I say another because this error message appears all over Stack Overflow.
Other Issues
So far I've found different answers to the same error message, which doesn't apply to my case:
-
break
serialize :one, :two
into two lines:serialize :one serialize :two
-
a method of a base class is being overridden of a base class and super needs to be called
-
a method of a like-named class is being called, instead of the intended class (related to using belongs_to), which is corrected by supplying
:class_name => '::<Insert ClassName Here>'
to refer to the parent ClassName. -
using an outdated protected_attributes gem
My Issue
Perhaps my issue is related to one of those described above, or maybe it's completely new. Here's what works and what doesn't work:
FooClassName.select(:foo_field) # works (returns FooClassName::ActiveRecord_Relation)
FooClassName.select(:foo_field).where(username: 'bar') # fails (Object doesn't support #inspect)
FooClassName.select(:foo_field).where(foo_field: 'foo') # fails (Object doesn't support #inspect)
FooClassName.select(:foo_field).where("username = 'bar'") # works (returns FooClassName::ActiveRecord_Relation)

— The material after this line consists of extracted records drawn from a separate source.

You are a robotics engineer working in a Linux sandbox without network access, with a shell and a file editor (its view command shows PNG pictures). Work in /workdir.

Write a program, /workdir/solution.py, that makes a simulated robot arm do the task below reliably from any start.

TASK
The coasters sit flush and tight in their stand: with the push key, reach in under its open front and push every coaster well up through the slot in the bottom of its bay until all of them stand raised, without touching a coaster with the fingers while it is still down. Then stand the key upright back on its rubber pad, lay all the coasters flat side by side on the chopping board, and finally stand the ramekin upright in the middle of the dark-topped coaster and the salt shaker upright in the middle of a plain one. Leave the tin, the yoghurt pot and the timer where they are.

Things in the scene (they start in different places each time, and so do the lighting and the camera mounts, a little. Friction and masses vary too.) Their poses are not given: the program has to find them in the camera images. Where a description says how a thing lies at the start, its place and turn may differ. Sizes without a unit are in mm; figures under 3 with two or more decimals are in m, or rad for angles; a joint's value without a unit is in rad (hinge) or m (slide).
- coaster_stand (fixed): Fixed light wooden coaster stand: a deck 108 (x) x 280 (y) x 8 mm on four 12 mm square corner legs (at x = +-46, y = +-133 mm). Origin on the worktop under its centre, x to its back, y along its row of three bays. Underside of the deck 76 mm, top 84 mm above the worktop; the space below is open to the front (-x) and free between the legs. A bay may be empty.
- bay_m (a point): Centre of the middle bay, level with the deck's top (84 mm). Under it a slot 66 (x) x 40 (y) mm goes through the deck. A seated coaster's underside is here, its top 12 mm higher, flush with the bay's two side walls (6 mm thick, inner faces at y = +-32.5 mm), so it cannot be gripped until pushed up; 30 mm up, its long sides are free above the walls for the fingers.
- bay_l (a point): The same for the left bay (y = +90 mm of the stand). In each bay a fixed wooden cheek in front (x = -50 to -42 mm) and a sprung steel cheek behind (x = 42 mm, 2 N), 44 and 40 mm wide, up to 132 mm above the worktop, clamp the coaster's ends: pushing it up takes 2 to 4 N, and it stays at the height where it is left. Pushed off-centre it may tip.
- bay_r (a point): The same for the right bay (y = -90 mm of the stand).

FooClassName.select(:foo_field).where("foo_field = 'foo'") # works (returns FooClassName::ActiveRecord_Relation)
I don't think there's anything special happening in the class:
class FooClassName < ActiveRecord::Base
establish_connection :named_connection
self.table_name = 'name_of_view'
# Commented out per the Rails 3 -> 4 Update guide
# (http://ift.tt/YwRK6e)
# attr_accessible :foo_field, :bar_field, :username
end
So I don't know what is going on or how to debug further. Maybe it is not a permitted_param, which I have to allow as a strong param somehow?
If it helps, I am using composite_primary_keys and friendly_id gem, upgraded to the latest version I could for my version of Rails 4, but I've commented these out and the error still exists anyhow.
Thanks for any assistance.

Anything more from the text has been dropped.